My son, daughter-in-law and grandson were here for a week. I tried so hard to appear normal and I think I, somewhat, succeeded because they blamed my weirdness on my wine consumption. Oh mercy, those of you who really know me and my capacity for wine, would get a real chuckle out of that.
Finally, I went to a neurologist and he was one of those human beings who are so very kind it just makes you want to weep. You know what I mean, right?
He injected cortisone into three areas of my skull and referred me to a physical therapist. I had 10 sessions with the PT’s and they were both just awesome. The combination of the cortisone and therapy made all the difference in the world. After ten sessions of PT, my headaches were much more manageable. I know that I need to continue with the exercises and some weeks I do better than others.
Mentally, I feel almost back to normal.

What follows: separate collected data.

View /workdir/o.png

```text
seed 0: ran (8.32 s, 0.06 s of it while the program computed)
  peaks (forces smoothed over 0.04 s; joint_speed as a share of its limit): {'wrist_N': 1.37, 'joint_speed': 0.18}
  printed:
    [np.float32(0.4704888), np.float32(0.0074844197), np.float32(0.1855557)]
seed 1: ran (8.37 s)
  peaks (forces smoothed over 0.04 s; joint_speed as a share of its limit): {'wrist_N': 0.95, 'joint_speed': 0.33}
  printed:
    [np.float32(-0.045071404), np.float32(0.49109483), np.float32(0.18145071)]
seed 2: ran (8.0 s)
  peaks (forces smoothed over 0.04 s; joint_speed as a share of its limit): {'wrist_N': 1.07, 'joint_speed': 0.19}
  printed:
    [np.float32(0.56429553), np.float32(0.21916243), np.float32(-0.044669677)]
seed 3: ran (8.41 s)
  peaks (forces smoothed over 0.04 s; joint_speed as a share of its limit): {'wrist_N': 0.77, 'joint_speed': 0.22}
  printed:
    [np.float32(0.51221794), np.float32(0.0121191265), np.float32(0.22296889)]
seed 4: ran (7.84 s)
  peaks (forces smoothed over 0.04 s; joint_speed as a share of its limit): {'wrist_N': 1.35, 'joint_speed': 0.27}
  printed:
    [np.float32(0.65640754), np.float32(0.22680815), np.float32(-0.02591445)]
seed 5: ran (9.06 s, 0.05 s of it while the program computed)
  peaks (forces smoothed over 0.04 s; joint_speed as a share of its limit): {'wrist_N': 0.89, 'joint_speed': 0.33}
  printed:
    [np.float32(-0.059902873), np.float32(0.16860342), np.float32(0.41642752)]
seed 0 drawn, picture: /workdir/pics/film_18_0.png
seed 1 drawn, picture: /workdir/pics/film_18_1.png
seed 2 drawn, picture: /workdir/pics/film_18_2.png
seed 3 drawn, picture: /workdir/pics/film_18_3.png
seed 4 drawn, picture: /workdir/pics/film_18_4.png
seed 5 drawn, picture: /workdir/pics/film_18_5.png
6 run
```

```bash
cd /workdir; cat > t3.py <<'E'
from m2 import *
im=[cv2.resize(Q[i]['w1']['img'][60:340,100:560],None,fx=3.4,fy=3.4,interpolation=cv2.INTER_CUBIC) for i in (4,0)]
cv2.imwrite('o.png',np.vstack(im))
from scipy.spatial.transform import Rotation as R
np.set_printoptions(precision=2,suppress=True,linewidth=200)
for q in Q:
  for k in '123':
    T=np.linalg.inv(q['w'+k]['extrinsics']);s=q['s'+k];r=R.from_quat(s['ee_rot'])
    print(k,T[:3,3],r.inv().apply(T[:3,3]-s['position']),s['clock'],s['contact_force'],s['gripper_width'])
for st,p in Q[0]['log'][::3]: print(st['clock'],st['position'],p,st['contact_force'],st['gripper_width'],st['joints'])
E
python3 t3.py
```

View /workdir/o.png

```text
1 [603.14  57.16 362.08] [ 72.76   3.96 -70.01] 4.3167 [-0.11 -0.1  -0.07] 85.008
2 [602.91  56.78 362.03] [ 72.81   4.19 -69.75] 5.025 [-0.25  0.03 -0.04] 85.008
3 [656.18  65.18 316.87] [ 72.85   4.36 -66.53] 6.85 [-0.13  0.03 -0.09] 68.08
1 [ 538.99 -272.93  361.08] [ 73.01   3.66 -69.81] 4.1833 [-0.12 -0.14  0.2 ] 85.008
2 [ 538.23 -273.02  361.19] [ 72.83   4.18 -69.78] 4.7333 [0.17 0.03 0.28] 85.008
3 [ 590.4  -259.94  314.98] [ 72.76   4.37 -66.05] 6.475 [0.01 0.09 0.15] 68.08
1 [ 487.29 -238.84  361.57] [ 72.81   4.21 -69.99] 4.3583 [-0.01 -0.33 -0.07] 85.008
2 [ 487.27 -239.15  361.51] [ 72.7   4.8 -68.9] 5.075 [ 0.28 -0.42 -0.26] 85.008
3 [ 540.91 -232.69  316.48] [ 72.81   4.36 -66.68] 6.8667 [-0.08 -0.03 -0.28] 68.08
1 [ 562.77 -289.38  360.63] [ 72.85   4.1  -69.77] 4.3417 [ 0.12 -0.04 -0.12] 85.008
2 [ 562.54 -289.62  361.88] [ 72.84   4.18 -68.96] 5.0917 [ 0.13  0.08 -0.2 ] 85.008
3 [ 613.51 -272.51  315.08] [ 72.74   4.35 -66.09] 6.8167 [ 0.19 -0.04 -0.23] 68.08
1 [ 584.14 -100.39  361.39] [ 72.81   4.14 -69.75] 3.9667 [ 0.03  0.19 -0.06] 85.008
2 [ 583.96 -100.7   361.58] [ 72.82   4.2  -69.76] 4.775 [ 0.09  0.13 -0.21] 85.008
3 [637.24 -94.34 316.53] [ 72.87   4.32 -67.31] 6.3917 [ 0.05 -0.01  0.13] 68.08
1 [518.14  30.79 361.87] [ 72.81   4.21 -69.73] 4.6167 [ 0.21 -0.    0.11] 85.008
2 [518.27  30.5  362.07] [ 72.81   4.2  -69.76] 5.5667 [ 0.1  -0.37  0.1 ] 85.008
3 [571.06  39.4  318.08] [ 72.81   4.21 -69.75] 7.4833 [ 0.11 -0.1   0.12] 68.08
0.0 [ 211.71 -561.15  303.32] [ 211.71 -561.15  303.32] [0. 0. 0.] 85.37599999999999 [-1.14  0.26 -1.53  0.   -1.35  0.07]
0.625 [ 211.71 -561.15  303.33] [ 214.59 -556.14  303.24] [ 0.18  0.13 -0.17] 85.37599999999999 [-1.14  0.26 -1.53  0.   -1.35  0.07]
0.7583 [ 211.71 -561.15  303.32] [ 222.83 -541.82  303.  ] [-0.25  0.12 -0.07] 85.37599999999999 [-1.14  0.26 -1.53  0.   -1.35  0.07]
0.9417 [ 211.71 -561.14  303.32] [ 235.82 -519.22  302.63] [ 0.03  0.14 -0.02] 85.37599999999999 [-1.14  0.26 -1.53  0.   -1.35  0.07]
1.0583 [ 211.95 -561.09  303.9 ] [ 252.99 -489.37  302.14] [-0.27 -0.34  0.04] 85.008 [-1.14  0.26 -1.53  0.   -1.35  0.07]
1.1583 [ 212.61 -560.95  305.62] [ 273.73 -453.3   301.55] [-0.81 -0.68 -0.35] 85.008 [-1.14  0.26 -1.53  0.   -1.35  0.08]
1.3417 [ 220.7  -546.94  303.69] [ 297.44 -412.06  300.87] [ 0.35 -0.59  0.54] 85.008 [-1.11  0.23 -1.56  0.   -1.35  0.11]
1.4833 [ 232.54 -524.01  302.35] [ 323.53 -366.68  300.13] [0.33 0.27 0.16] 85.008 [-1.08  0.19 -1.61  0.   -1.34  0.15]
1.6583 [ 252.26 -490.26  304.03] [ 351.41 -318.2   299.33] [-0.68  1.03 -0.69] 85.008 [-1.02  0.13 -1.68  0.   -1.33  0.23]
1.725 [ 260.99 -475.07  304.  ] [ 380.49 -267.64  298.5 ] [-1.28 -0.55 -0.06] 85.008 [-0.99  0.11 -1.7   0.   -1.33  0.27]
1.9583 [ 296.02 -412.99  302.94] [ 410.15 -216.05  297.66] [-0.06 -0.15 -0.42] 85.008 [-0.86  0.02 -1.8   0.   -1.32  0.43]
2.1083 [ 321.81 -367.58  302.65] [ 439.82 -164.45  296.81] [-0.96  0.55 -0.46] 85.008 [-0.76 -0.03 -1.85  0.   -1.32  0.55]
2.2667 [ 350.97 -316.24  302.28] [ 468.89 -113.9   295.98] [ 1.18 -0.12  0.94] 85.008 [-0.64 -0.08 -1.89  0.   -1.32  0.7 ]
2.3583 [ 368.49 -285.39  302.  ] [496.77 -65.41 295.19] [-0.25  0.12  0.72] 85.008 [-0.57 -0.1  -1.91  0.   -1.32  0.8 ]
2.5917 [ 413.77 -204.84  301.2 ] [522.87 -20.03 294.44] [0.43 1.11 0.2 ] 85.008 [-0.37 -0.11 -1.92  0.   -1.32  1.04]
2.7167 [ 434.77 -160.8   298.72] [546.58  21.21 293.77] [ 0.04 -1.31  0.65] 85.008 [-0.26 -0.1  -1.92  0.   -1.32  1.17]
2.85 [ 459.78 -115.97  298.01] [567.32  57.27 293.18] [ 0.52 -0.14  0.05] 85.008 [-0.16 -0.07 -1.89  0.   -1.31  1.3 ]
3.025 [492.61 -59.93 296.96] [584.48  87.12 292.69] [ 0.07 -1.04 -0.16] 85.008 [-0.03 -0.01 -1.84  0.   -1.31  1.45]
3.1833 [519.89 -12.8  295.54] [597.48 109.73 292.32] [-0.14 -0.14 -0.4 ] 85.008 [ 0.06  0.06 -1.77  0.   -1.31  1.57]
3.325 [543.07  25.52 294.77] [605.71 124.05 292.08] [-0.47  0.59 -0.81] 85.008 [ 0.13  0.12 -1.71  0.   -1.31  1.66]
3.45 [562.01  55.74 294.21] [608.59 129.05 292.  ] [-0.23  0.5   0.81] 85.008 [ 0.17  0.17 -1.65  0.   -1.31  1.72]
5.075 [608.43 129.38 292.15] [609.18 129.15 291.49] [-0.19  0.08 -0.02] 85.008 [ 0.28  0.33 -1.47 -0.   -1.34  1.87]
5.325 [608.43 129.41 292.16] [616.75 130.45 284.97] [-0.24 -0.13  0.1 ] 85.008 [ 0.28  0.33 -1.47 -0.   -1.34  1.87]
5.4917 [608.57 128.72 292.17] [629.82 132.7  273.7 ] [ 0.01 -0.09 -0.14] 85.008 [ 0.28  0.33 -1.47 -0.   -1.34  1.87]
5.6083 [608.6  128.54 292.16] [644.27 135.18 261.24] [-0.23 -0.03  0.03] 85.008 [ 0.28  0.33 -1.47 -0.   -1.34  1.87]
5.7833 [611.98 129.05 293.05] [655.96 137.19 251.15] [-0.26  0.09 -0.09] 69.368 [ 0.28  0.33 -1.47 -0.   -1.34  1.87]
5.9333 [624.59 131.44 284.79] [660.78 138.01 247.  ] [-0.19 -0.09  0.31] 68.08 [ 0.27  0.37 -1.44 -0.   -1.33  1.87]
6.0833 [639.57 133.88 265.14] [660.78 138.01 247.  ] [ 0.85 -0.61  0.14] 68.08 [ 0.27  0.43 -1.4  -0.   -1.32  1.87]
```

As everyone explained, this is similar to a football player’s head injury. The front of your brain take the hit and the back part of your brain takes the real damage. I’m told it takes up to a year to completely get back to where I was. The funny thing is..I was always a tiny bit south of norm.
So, after all this, I’m thinking, maybe I can just be OK living just a little more south of norm. At least I don’t have breast cancer.